图 2.16：表示集合 {1, 3, 5, 7, 9, 11} 的各种二叉树。

树表示的优势在于：假设我们要检查数 x 是否在集合中。我们先将 x 与顶层节点的条目比较。若 x 较小，只需搜索左子树；若 x 较大，只需搜索右子树。现在，若树是“平衡”的，这两棵子树各约为原树大小的一半。因此，每一步都将搜索大小为 n 的树的问题化归为搜索大小为 n/2 的树。由于每步树的大小减半，我们可以预期搜索大小为 n 的树所需的步骤数以 Θ(log n) 增长。对于大型集合，这将比前面的表示有显著的加速。

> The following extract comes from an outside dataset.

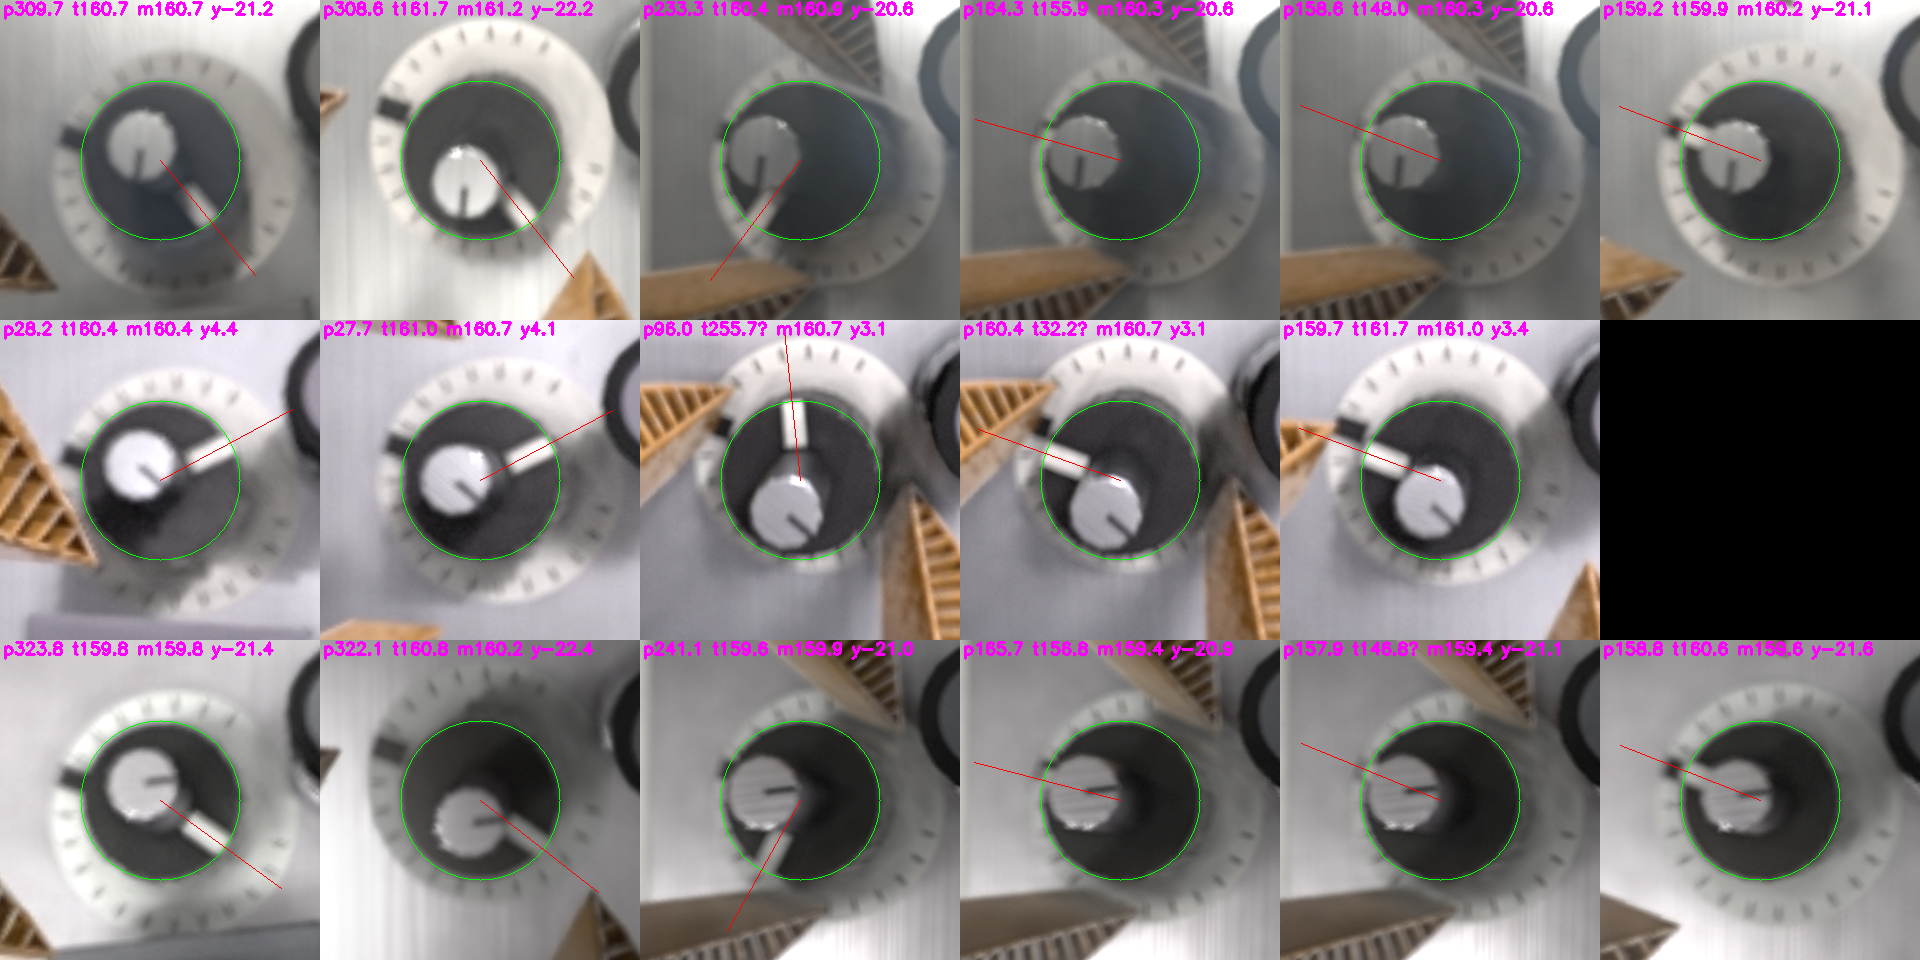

我们可以用表来表示树。每个节点是一个包含三个元素的表：节点的条目、左子树和右子树。空表的左或右子树表示该处没有连接的子树。我们可以用以下过程描述这种表示：

(define (entry tree) (car tree))
(define (left-branch tree) (cadr tree))
(define (right-branch tree) (caddr tree))
(define (make-tree entry left right)
(list entry left right))

现在我们可以按照上述策略写出 element-of-set? 过程：

(define (element-of-set? x set)
(cond ((null? set) false)
((= x (entry set)) true)
((< x (entry set))
(element-of-set?
x
(left-branch set)))
((> x (entry set))
(element-of-set?
x
(right-branch set)))))

将元素并入集合的实现与此类似，同样需要 Θ(log n) 步。要并入元素 x，将 x 与节点条目比较，以确定 x 应加入右子树还是左子树，将 x 并入相应子树后，再将新构造的子树与原来的条目和另一子树拼合。若 x 等于条目，则直接返回该节点。若要求将 x 并入空树，则生成一棵以 x 为条目、左右子树均为空的树。以下是相应过程：

(define (adjoin-set x set)
(cond ((null? set) (make-tree x '() '()))
((= x (entry set)) set)
((< x (entry set))
(make-tree
(entry set)
(adjoin-set x (left-branch set))
(right-branch set)))
((> x (entry set))
(make-tree
(entry set)
(left-branch set)
(adjoin-set x (right-branch set))))))

上述关于树搜索可在对数步骤数内完成的论断，依赖于树是“平衡”的假设——即每棵树的左右子树所含元素数大致相同，使每棵子树约包含其父树元素的一半。但我们如何确保构造出的树是平衡的？即便从平衡树出发，用 adjoin-set 添加元素也可能产生不平衡的结果。由于新并入元素的位置取决于该元素与集合中已有元素的比较结果，我们可以预期，若“随机”添加元素，树平均而言会趋于平衡。但这并不是保证。例如，若从空集出发，依次并入 1 到 7，最终得到图 2.17 所示的极度不平衡的树。该树的所有左子树均为空，因而相比简单的有序表毫无优势。解决这一问题的一种方法是定义一个操作，将任意树变换为含相同元素的平衡树。然后可以在每隔数次 adjoin-set 操作后执行此变换，以保持集合的平衡。此外还有其他解决方案，其中大多数涉及设计新的数据结构，使搜索和插入均可在 Θ(log n) 步内完成。

SVG

图 2.17：依次并入 1 到 7 所产生的不平衡树。